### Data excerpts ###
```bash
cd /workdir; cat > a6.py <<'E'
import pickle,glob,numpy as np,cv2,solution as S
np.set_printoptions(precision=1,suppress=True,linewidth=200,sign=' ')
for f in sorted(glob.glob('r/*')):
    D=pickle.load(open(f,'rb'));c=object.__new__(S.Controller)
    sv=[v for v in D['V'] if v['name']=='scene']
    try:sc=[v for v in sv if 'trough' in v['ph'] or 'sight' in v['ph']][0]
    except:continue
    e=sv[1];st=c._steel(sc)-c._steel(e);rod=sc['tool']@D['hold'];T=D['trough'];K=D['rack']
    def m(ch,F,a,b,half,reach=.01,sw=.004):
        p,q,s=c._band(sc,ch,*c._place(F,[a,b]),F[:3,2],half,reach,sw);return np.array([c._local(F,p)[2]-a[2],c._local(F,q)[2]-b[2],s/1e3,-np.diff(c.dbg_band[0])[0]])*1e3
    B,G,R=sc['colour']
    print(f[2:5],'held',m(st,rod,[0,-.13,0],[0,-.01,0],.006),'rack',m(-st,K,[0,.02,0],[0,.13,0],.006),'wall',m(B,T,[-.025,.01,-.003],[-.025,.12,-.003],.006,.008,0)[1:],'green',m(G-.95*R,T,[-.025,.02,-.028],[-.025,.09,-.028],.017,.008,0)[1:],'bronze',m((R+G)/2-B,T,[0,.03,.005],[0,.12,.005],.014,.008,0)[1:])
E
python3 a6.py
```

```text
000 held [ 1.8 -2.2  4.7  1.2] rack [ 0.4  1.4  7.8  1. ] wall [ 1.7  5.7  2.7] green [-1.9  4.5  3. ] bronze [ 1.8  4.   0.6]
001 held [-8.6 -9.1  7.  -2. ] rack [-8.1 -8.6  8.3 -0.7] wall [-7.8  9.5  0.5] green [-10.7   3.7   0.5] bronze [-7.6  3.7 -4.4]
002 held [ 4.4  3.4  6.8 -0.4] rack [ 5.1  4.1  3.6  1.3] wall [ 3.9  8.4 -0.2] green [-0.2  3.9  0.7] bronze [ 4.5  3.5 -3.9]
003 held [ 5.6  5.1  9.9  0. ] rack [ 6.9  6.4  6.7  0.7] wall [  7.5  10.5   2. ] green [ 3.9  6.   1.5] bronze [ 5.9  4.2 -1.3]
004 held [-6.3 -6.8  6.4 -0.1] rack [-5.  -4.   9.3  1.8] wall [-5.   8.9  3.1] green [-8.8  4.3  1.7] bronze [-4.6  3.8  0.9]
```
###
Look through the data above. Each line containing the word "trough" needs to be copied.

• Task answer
    try:sc=[v for v in sv if 'trough' in v['ph'] or 'sight' in v['ph']][0]
    e=sv[1];st=c._steel(sc)-c._steel(e);rod=sc['tool']@D['hold'];T=D['trough'];K=D['rack']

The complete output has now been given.